She orders “Culture Kits” that are filled with artifacts from the countries they study.
“Carolina Navigators allows you to order the boxes online. They FedEx them to you free. It’s like a library. It’s a repository for artifacts. You keep it for a month, then send it back,” she said.
They are a key she uses to unlock children’s curiosity.
“I do inquiry based social studies,” she explains. “Before we talk about a country, they look at the stuff in the [Culture Kit] and see what they can figure out about the country we will be studying.”
She encourages them to figure things out by observing, asking questions and discussing their theories.

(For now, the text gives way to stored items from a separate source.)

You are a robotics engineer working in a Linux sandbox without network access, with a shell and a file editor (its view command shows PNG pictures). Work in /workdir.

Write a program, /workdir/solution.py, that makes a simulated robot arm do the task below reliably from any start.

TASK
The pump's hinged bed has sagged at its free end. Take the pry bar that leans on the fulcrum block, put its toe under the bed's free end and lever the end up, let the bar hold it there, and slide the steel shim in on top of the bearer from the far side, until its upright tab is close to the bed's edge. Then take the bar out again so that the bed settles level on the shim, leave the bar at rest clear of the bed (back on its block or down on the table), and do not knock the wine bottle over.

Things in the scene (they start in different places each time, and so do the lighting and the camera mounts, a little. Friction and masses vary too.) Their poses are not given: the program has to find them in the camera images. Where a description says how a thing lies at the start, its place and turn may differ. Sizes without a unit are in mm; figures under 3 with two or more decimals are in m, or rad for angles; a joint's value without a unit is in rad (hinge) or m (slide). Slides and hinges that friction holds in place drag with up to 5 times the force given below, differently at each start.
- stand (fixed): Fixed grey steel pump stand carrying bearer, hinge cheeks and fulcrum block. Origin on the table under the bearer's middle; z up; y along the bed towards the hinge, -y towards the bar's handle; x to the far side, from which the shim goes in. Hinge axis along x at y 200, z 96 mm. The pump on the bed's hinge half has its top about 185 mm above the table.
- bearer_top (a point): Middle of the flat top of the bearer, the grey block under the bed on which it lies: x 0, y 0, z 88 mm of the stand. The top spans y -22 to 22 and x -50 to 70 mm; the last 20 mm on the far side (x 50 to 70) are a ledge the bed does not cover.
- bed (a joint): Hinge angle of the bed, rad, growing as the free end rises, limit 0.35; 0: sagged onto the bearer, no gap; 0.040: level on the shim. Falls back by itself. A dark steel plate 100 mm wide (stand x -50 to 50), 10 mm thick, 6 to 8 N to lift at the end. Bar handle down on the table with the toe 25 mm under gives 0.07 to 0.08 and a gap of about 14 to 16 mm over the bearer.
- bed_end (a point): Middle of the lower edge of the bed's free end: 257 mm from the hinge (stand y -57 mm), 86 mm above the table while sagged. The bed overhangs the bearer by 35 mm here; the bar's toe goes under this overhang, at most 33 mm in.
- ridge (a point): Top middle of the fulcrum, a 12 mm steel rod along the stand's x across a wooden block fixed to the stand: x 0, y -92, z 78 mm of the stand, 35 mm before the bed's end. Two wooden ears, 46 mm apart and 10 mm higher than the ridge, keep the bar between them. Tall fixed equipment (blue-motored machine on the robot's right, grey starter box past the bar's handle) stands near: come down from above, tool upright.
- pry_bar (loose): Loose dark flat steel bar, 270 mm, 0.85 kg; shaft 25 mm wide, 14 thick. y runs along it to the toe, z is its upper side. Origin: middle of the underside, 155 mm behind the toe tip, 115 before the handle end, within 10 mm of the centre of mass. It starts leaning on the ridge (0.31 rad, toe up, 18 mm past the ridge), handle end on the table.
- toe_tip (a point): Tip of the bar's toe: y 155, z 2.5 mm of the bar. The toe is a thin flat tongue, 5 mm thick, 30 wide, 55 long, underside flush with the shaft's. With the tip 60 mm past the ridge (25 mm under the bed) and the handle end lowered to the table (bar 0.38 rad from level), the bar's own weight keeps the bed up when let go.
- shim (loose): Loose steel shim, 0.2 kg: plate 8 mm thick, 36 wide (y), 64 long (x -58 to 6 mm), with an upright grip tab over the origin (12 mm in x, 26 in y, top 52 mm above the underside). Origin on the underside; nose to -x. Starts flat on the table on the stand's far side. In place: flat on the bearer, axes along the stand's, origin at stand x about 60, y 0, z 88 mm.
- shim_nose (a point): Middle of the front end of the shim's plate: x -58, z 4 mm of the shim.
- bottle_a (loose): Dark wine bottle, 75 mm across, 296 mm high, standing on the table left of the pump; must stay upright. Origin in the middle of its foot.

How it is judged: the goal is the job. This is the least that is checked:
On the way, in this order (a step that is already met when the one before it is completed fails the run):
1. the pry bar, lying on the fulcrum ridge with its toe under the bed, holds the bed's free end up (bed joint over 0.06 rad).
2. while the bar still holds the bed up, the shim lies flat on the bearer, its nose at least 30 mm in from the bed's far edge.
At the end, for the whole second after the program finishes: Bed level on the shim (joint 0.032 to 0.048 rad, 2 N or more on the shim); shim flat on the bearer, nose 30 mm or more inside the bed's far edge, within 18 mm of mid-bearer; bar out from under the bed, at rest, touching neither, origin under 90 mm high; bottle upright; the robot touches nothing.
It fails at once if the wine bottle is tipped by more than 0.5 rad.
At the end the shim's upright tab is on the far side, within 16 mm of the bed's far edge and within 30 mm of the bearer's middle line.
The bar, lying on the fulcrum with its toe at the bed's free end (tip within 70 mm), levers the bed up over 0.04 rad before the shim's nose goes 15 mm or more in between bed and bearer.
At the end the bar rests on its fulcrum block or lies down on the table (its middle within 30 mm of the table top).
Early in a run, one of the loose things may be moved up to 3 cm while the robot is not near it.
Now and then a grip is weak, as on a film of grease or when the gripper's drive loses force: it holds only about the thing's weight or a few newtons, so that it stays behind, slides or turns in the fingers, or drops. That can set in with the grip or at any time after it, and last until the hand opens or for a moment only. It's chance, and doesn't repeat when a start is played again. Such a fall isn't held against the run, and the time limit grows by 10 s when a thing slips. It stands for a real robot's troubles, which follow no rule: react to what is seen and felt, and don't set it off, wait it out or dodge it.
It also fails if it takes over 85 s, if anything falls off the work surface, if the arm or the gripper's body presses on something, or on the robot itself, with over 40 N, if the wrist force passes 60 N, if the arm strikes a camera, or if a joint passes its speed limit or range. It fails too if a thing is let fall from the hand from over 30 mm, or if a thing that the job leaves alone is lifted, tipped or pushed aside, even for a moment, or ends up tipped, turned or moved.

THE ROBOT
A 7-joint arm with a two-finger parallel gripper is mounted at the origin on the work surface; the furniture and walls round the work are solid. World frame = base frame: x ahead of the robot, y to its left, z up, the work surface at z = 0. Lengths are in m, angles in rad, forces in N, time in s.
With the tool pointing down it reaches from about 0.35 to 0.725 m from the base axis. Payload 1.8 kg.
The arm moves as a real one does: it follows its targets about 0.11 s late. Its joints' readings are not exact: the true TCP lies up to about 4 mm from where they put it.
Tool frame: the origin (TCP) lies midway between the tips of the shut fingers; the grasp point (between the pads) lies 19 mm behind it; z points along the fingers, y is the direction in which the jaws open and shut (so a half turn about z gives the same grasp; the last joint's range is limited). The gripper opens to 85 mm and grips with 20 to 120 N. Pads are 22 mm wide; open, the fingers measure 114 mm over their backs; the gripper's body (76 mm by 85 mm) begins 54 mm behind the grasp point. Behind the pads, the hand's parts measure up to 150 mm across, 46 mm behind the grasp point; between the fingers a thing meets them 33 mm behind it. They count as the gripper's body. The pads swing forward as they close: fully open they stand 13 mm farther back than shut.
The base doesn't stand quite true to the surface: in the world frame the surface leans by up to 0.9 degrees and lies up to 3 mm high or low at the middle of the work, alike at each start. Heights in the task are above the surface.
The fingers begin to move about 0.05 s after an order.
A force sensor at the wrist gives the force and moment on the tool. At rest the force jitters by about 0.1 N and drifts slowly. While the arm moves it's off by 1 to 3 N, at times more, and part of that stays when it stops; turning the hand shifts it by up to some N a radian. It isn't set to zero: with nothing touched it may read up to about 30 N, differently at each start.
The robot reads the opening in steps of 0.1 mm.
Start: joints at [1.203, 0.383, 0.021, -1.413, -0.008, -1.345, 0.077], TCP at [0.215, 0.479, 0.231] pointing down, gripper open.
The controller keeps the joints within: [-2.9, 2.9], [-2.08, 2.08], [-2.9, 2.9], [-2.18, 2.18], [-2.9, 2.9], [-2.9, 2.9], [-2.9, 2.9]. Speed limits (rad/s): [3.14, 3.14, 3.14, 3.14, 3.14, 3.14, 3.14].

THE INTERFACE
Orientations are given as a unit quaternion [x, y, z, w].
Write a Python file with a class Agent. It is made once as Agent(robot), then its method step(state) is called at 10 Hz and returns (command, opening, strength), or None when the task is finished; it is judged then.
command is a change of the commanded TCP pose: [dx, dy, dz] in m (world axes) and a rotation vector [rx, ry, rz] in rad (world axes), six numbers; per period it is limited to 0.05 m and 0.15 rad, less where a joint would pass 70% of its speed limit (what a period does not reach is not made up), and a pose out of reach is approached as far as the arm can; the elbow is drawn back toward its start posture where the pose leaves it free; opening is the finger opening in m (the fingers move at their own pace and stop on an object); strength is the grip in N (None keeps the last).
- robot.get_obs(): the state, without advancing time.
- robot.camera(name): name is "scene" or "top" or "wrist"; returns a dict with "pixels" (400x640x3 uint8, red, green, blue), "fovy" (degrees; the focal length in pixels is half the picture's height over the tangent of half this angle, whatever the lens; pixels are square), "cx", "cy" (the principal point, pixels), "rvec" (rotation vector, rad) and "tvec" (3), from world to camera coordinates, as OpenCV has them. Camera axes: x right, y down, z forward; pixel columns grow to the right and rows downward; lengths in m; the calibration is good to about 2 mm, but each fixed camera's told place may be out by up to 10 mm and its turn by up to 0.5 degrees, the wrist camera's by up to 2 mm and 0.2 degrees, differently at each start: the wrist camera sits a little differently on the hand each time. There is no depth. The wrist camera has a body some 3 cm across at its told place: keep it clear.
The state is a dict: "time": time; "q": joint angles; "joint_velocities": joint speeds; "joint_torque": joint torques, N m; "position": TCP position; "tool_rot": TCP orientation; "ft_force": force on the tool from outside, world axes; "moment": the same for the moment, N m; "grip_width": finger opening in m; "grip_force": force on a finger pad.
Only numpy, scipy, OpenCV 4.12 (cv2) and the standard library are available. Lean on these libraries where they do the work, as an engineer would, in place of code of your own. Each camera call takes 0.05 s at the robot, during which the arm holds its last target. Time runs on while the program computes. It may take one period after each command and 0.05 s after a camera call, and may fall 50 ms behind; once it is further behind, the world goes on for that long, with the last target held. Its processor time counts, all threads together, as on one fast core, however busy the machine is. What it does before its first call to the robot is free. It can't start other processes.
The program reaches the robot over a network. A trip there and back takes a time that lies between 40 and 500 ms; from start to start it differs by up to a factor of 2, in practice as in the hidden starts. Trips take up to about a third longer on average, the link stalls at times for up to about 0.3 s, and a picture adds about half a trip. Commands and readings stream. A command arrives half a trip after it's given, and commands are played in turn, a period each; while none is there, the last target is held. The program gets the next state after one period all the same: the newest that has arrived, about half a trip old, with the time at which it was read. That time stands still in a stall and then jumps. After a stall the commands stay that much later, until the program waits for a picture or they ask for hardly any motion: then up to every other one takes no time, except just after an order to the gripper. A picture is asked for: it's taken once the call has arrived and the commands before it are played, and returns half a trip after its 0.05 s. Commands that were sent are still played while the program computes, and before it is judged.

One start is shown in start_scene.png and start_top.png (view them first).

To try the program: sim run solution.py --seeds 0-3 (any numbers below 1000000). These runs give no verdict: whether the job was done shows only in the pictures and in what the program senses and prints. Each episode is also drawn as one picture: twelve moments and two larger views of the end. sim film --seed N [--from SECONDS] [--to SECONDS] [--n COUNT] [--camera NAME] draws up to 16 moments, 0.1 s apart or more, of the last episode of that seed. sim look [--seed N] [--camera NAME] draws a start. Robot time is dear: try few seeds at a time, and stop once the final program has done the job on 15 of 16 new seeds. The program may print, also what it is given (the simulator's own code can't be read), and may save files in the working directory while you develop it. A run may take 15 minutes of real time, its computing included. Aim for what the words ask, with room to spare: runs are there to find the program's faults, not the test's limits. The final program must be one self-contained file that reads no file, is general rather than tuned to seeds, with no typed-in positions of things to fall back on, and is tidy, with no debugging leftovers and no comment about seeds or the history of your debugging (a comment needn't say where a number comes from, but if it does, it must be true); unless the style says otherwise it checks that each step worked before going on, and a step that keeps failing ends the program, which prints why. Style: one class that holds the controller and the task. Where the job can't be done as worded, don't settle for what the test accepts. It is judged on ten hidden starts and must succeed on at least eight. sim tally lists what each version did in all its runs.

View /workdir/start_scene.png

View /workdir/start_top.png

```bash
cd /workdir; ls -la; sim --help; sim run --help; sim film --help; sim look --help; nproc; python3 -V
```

“I love watching that process,” she said.
As an example, Rosh Hashanah, the Jewish New Year, is in September, so she has ordered the Israel Culture Kit to come at the end of the month.

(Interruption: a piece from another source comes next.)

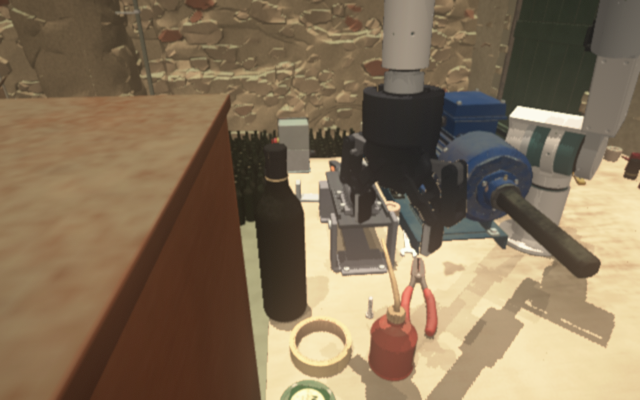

“Then we have the one from Mexico, for Dia de Muertos (Day of the Dead), coming in October. We will do the box from China for the Lunar New Year,” she added.
Amy has traveled the past two summers overseas with educational scholarships.
“During the pandemic I had a lot of time for reflection. I applied for a Fulbright [scholarship] and got sent to Iceland,” she said. “We were gone for a whole month with educators from all over the U.S.”
She continued, “I thought, if I can do this, maybe I can do something else.”
She applied, and was granted a scholarship to travel with the group Go Global NC to Africa, visiting the countries of Zimbabwe and Senegal last summer.
“In Senegal, we were collecting digital artifacts. UNC is going to have a collection of lesson plans and digital artifacts for K-5 teachers. It is being funded by the Oak Foundation and its mission is to dispel myths about contemporary Africa,” she said.
“We actually got to teach in schools. Two of the schools we spent the most time at had too many students and not enough trailers. When we got there, there was a class lined up in their desks, outside. A lot of the kids walk miles to school,” she added.
She was struck at how grateful the children were.
“They value education so much,” she said. “They have this deep connection with the outdoors and they don’t feel under privileged. Every class I was in, there was joy, and singing. I learned a lot about gratitude. I don’t know if that can be taught, but it can definitely be modeled.”
Gratitude and celebration are two things she wants her children to come away with.
“For a long chunk of my career, I was really committed to teaching tolerance,” she said.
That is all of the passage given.